I have never been to Israel, and though of course I am curious, I didn't especially want to go because of the stories my parents would tell me, about how, when the settlers began building kibbutzim, there were Arab houses full of things, food on the table, and the people just gone. Where could they have gone? At a very early age, I realized that those people didn't just run away when they heard Jews were coming. It took threats, and perhaps more, to achieve that result. And of course, I imagined myself into their position and asked my parents what right we had to take everything away from them. Of course they want to fight for their land; it is as much theirs as ours--perhaps more because we weren't there for so long, and perhaps, if the stories about being captive in Egypt are any example, since they are apparently fiction, perhaps we were never there at all, and this land just randomly chosen to be our hereditary holy land.
The sections of the Torah we have been reading lately include God's instructions to ruthlessly destroy every remnant (except virgin girls, who could then be made into breeders for the Jews) of the people then inhabiting the holy land. Peaceful coexistence was never a possibility. And people like Phineas, who skewered assimilationists in a bloody episode, were held up as examples. What does that make me, married to a non-Jew? Would I have been skewered too?
I don't like that racism or exclusionary strain in Judaism. It is what I rejected when I turned away from my cousins' insistence that non-Jews don't matter, and that American society has nothing to offer us as Jews. As far as they are concerned, we should return to Israel and stay there.
Also, the books we have been reading discuss Moses' last orders to the people of Israel, and the irony of these commands struck me hard. Remembering that Moses fled to the land of the Middianites when he killed a man in Egypt and lived there for 40 years, that he was married to a Middianite woman, and advised by her wise father Jethro, and that Moses' wife Zipporah saved Moses' life by circumsing their son, and was apparently sent away for her trouble, it was a shock to hear him order, with God standing behind him speaking in his ear of course, that all the Middianites should be killed, and that all their sons killed. How ironic is that? How are we supposed to feel about it, when this is the very story enshrined at the center of Judaism in the Passover story? Is it less unjust because Jews were the ones with the power?
I know my feelings are not unique among those in my community, but I still keep mum about them most of the time. But finding these things enshrined in the Torah shocked me, though I guess I knew that they were there, somewhere.
4 comments:
I am proud of your for wrestling with these aspects of your religion.
That is something I need to do, for my own sake. I don't know how I will reconcile it with the things I love about Judaism. Up to now, I have been able to do that.
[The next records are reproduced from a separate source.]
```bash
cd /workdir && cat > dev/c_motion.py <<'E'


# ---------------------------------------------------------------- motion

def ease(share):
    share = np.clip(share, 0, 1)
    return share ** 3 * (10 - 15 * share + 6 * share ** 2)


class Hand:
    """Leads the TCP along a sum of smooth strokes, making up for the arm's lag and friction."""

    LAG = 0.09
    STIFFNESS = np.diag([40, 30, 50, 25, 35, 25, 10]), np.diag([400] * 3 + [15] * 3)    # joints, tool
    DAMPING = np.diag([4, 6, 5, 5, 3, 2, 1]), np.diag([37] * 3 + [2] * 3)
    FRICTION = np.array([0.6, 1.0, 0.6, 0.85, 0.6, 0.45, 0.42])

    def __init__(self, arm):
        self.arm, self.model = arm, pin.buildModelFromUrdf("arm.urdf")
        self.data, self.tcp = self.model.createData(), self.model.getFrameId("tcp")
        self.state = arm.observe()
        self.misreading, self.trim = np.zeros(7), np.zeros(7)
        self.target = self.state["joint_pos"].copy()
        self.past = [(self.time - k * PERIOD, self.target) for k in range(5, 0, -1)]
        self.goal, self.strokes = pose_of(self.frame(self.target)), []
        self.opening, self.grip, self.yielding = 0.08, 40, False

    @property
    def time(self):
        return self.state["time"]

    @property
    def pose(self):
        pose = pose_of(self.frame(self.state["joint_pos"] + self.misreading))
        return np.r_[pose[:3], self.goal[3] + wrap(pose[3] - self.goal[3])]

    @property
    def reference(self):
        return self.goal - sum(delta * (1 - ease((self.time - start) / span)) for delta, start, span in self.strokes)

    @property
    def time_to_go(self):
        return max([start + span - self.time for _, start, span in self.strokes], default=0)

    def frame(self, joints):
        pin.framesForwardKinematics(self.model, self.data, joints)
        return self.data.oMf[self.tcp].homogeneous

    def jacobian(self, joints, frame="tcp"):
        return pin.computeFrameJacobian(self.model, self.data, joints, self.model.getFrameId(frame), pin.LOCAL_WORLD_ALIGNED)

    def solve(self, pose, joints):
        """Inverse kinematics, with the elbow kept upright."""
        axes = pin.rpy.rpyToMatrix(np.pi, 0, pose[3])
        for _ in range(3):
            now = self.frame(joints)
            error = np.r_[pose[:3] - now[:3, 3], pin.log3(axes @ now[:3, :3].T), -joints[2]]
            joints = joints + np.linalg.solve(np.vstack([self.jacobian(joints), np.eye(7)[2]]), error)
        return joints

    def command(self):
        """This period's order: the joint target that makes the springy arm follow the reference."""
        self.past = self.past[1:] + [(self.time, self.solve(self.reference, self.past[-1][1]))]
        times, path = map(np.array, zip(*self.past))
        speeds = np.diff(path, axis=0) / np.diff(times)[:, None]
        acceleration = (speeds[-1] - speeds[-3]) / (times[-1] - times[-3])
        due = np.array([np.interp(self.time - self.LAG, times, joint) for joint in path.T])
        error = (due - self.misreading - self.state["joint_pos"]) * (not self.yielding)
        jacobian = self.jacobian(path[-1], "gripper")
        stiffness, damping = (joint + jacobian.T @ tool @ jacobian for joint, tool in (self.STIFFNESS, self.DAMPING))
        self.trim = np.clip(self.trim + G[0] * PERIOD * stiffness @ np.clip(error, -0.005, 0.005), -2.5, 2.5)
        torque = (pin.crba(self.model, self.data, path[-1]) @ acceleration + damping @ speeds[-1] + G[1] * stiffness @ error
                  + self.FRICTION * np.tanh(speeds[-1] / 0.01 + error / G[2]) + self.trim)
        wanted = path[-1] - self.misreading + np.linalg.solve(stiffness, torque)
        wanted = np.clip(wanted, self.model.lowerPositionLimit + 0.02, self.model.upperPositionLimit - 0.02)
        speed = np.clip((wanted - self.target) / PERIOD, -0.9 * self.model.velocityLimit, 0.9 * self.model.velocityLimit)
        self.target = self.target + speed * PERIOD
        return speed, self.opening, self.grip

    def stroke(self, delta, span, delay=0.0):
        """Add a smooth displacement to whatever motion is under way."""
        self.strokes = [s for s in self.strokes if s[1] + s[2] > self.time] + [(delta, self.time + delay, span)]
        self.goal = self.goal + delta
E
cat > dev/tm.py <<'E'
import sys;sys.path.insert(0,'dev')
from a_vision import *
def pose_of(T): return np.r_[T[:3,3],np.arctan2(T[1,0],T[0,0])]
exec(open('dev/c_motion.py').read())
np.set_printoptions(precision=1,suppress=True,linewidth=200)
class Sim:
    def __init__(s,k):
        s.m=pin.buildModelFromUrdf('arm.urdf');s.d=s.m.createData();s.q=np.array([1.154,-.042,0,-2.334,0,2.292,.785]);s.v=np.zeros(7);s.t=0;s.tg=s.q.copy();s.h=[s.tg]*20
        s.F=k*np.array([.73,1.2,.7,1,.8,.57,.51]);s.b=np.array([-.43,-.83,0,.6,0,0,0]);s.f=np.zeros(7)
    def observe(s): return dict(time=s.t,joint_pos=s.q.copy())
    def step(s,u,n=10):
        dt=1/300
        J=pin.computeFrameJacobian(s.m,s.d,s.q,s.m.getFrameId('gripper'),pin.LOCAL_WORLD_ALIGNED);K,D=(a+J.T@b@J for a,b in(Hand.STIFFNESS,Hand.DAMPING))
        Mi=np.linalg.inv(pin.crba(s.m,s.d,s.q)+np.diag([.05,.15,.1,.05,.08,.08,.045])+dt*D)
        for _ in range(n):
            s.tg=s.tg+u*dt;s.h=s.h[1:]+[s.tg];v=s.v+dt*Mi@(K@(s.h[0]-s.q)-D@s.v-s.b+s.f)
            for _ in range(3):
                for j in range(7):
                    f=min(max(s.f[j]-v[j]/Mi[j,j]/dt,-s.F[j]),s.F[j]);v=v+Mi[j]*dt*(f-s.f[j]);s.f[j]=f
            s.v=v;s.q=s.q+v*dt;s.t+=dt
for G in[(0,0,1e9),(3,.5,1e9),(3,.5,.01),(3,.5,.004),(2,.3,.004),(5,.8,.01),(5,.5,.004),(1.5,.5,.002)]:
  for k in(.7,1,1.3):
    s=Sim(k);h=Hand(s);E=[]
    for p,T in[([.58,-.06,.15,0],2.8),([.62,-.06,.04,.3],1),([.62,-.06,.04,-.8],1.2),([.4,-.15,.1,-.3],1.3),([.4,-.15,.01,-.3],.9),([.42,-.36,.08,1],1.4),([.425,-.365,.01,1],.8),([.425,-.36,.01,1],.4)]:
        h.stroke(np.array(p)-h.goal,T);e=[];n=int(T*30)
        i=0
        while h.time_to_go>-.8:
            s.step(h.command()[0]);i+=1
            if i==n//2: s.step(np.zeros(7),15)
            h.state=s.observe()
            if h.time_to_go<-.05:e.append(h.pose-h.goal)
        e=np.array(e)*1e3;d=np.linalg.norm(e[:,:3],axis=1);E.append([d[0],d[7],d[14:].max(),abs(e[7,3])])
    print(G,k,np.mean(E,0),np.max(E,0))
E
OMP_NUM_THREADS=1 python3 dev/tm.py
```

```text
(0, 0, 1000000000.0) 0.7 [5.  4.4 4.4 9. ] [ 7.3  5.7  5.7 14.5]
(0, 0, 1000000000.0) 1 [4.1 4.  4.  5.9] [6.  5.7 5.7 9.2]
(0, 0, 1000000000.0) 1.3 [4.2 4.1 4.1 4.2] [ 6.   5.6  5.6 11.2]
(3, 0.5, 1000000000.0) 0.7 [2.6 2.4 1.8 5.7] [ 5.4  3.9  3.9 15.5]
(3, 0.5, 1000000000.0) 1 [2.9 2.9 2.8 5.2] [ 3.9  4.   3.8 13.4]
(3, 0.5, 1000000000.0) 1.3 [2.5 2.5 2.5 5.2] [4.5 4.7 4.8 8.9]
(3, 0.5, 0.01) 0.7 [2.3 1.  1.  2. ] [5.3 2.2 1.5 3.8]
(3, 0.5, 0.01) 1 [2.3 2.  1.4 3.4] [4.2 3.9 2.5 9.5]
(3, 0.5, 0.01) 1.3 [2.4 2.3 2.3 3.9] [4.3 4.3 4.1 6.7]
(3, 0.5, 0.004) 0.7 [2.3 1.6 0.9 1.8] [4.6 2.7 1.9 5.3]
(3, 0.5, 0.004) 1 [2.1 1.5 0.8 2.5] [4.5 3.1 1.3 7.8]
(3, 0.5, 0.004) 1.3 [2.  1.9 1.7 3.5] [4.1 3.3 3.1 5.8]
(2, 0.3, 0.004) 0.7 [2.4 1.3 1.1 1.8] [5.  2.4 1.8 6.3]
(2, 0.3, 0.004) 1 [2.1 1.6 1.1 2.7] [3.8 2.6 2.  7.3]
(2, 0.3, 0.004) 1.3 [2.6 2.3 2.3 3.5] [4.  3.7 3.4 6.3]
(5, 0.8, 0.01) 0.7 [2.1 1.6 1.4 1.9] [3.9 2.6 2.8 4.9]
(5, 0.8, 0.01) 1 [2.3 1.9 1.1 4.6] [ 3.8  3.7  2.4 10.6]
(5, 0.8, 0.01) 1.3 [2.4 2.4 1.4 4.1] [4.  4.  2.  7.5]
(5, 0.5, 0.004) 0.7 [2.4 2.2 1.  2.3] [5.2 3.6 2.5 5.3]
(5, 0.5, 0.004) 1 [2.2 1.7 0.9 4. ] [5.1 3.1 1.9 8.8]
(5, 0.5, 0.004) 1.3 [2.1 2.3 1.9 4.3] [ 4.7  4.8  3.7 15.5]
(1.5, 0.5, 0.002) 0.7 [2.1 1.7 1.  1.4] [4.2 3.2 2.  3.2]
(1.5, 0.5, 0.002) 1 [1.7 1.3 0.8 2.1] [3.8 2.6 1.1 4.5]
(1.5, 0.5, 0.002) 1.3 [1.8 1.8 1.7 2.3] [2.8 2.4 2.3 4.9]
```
The Phinehas business is certainly curious--particularly the way he pierces the woman's inner sanctum and how he is (a grandson of Aaron and therefore possibly worthy to attend the inner sanctum of the temple) proved worthy of being a priest and tender of the inner sanctum.
If there had not been the Baal Peor incident, would any of those things that worry you have happened, I wonder. And without Baal Peor, perhaps the danger of not being separate from others would not have seemed so strong and perilous.
Interesting symbology, which I had not noted. That is indeed the justification for the incident and the policy--the Middianites corrupted the Jews, leading them astray to the worshipping of idols, and Cosbi was supposedly a priestess of the Middian religion, leading a whole troop of women to intermarry and lead the men to worship idols. But what it has turned into is something else.